Synchronizing Strobe Events
For some applications it is necessary to view pulsed sources. If the application requires more than one
pulse per integration period, exercise care to insure a stable signal. The integration time must be set so
that an equal number of strobe events occurs during any given integration period. This synchronization
only occurs when the integration period is a multiple of a power of 2, since the strobe signal is the
master clock divided by a power of 2.
Triggering Modes
The PC2000-PC/104 supports four triggering modes, which are defined by the state of the software
controlled S0 and S1. Details of each triggering mode are discussed below.
Mode S1 S0
Normal 0 X
Software Trigger 0 X
Ext Synchronization 1 0
Ext Hardware Trigger 1 1
Normal (S1:S0 = 0:X)
In this mode, the PC2000-PC/104 uses the user-supplied integration clock (DB25: pin 23) and
continuously scans the CCD array.
External Software Trigger (S1:S0 = 0:X)
In this mode, the PC2000-PC/104 uses the normal integration clock.

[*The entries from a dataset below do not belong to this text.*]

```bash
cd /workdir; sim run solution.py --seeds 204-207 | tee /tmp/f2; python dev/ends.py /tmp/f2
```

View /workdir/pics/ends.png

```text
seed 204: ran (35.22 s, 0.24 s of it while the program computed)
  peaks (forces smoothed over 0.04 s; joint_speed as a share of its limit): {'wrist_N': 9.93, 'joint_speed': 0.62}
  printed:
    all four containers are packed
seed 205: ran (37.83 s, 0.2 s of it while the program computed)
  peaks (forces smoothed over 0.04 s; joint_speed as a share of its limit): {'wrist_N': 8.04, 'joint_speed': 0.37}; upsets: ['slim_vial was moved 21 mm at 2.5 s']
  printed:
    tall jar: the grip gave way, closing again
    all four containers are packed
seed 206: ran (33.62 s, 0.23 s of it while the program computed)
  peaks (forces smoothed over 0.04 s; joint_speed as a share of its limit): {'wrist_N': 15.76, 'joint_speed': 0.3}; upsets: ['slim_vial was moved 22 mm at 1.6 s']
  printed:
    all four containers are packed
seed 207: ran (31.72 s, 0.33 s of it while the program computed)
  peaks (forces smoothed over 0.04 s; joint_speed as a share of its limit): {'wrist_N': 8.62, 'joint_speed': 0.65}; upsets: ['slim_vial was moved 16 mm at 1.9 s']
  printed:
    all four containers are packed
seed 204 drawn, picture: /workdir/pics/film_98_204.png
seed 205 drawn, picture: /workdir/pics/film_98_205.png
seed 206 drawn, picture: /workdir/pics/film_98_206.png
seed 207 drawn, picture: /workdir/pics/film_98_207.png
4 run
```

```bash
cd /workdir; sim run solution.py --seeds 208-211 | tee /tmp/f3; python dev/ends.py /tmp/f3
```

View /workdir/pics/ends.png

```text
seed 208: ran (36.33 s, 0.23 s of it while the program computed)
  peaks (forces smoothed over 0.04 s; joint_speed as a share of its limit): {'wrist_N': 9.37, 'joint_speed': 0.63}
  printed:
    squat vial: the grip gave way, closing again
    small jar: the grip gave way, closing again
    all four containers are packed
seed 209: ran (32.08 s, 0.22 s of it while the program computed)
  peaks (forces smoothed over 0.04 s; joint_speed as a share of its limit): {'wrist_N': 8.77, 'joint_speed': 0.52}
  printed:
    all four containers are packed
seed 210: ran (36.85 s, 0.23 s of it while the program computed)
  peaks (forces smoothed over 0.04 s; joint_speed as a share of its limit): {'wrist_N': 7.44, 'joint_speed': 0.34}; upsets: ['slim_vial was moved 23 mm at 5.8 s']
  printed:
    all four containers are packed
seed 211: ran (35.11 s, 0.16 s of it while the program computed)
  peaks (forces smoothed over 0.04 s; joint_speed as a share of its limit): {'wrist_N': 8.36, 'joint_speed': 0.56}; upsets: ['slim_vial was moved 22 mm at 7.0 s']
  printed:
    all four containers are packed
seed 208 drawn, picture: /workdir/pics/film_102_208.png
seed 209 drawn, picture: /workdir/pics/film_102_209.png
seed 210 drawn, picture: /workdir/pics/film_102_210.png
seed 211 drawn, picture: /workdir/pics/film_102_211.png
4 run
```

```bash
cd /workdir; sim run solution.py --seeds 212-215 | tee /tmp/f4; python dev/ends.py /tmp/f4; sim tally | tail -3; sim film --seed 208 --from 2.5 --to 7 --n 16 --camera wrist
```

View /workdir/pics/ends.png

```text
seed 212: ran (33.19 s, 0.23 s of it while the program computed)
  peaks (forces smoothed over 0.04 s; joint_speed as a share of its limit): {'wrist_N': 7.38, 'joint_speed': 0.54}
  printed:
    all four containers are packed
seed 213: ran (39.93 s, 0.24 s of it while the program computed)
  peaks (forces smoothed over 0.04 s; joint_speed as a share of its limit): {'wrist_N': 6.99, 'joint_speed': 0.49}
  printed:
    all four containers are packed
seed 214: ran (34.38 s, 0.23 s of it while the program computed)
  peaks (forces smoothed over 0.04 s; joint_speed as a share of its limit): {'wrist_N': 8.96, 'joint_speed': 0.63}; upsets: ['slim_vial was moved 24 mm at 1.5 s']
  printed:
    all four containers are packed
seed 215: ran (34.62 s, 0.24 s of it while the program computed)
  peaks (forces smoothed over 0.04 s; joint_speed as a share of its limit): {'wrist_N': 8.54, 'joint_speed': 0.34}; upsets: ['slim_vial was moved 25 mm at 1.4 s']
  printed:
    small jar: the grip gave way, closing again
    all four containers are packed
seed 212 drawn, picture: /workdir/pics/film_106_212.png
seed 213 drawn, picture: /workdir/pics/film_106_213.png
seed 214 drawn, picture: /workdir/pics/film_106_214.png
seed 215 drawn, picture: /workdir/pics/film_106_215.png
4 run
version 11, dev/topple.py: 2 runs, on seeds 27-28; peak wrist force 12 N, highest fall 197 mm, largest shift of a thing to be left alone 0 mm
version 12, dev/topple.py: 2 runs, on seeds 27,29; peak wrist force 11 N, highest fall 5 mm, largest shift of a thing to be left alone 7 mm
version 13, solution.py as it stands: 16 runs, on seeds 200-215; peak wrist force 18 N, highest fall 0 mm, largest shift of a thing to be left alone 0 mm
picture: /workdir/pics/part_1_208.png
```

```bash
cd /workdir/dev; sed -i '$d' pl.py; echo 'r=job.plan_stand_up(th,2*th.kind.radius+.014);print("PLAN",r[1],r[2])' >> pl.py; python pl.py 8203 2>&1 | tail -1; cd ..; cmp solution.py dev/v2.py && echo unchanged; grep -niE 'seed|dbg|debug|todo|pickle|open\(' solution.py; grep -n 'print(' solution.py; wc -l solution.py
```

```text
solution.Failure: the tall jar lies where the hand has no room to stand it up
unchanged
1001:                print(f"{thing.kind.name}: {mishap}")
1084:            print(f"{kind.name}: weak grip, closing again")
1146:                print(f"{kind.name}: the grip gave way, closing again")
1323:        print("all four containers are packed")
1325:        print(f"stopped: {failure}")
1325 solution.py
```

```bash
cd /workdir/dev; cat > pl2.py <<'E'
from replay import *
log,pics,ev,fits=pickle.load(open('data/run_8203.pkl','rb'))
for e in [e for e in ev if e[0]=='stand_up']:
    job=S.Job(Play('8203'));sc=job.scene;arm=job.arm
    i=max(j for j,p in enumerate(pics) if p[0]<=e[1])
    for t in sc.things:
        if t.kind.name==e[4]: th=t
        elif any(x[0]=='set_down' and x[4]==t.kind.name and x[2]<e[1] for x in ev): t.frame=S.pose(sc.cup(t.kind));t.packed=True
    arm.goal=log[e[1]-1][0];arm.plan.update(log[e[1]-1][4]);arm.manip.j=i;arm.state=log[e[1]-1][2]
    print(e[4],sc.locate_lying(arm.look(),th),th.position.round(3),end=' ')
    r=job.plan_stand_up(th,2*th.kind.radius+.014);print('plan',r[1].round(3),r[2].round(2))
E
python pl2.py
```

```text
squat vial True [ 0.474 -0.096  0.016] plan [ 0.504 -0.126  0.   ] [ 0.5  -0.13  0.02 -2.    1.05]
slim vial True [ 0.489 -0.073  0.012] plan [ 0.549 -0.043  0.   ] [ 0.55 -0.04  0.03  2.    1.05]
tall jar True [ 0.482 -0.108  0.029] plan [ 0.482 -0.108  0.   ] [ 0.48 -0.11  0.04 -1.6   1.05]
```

Since this mode is under software
control its functionality can be software defined. In this mode, Ocean Optics software, waits until the
Software Trigger Input (D3) line goes HIGH before it acquires an acquisition. The amount of delay
between the trigger pulse and when a spectrum is acquired is indeterminate because the delay is
dependent upon (1) how fast the software polls the D3 line and recognizes it is HIGH and (2) the
amount of time until the start of the next integration period. The integration time is under user control
in this mode. This mode must be implemented in the software that controls the data acquisition.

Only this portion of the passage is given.